Moins de croissance et des marges sous pression : en conséquence, les estimations de bénéfices pour cette année des sociétés cotées confirment à ce jour les indicateurs macroéconomiques. Les révisions à la baisse des estimations ont été continues depuis le début de l'année, pour arriver à une modeste projection de + 1,6 % pour les sociétés composant l'indice MSCI Monde. Les compagnies américaines limiteraient leur progrès à 1,8%, les européennes à moins de 1 % quand les analystes financiers attendent désormais une baisse de plus de 1 % pour les japonaises.
Ces estimations modestes de progression des profits confirment les indicateurs macroéconomiques, avancés ou retardés publiés depuis plusieurs trimestres. Après le rendez-vous difficile des estimations avec la réalité, ces mêmes indicateurs ne sont pas favorables.
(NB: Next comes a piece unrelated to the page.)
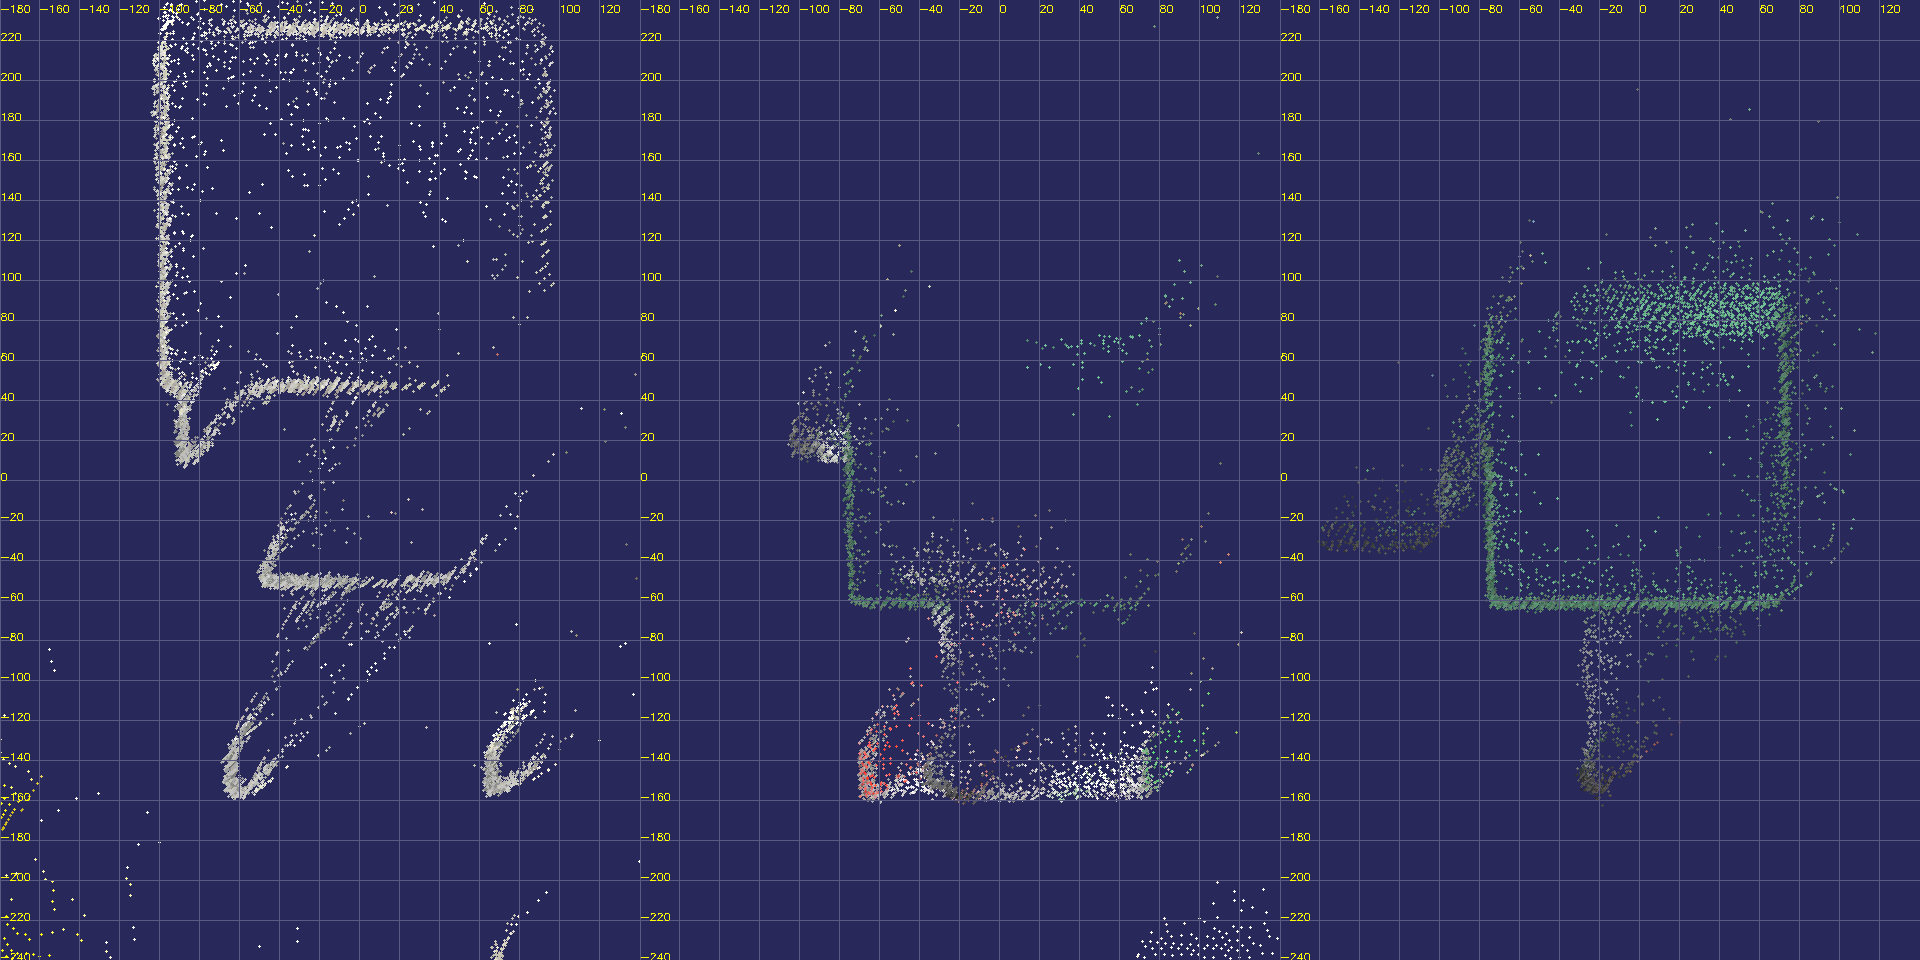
Les intentions d'achat des directeurs d'achat manufacturiers – les fameux ISM et PMI – baissent et s'approchent du niveau de neutralité de 50 aux États-Unis. Ils sont en deçà de ce seuil au Japon, plus encore en zone euro et se dirigent même dangereusement vers les 40 en Allemagne. Même si la France résiste et est encore en territoire positif, le ralentissement manufacturier touche désormais les services, ramenant généralement la donnée composite vers les fameux 50 ou au-dessous.
Les développements de la guerre commerciale ne permettent pas d'entrer dans un scénario de rebond de la croissance.
Ainsi, reconduire dans les scénarios une croissance de 2,5 % l'année prochaine au niveau de la planète tient autant d'un espoir qu'elle n'est le fruit d'une analyse objective. Les économistes qui avancent à peine plus de 1 % pour l'Union Européenne, sensiblement moins de 2 % aux États-Unis et au mieux 6 % en Chine sont cohérents avec les statistiques et enquêtes actuelles, sans prise en compte d'une éventuelle dégradation ou d'un rebond tout aussi éventuel.
Les estimations de bénéfices des analystes financiers, mises à la dure épreuve de la conjoncture cette année, ne semblent pas vraiment prendre en compte les scénarios macroéconomiques 2020. On peut relever pas loin de 10 % de progression des bénéfices par action anticipés pour le MSCI Monde, avec 10,5 % pour les américaines et les européennes et plus de 6 % pour les japonaises.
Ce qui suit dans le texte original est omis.